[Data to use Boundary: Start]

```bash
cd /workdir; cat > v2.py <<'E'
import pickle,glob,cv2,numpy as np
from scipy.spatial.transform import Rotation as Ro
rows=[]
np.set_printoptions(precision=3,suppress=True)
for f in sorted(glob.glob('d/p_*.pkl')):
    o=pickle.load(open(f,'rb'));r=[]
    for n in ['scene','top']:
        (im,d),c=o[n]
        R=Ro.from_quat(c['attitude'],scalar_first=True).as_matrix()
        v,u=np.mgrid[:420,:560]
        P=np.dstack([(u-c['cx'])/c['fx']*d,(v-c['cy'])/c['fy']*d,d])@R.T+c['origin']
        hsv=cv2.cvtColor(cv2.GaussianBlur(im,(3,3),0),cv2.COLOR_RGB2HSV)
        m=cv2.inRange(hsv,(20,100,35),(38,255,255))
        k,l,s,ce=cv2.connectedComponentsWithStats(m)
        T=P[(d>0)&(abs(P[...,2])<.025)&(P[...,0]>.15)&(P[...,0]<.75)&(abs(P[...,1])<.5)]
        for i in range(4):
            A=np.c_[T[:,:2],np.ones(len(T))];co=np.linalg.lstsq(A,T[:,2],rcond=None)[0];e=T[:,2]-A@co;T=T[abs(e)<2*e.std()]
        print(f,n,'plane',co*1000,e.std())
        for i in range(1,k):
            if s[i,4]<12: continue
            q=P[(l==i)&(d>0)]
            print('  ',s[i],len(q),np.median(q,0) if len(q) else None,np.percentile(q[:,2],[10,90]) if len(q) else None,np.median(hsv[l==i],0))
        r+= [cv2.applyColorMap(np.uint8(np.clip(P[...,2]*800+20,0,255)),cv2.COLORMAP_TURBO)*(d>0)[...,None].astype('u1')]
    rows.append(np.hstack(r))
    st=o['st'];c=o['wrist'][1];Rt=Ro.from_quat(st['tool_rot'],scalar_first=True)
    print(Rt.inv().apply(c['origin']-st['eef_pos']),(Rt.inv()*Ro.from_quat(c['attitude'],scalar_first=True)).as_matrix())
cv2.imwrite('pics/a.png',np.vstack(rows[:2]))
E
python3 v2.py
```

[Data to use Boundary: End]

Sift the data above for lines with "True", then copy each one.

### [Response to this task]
np.set_printoptions(precision=3,suppress=True)
        R=Ro.from_quat(c['attitude'],scalar_first=True).as_matrix()
    st=o['st'];c=o['wrist'][1];Rt=Ro.from_quat(st['tool_rot'],scalar_first=True)
    print(Rt.inv().apply(c['origin']-st['eef_pos']),(Rt.inv()*Ro.from_quat(c['attitude'],scalar_first=True)).as_matrix())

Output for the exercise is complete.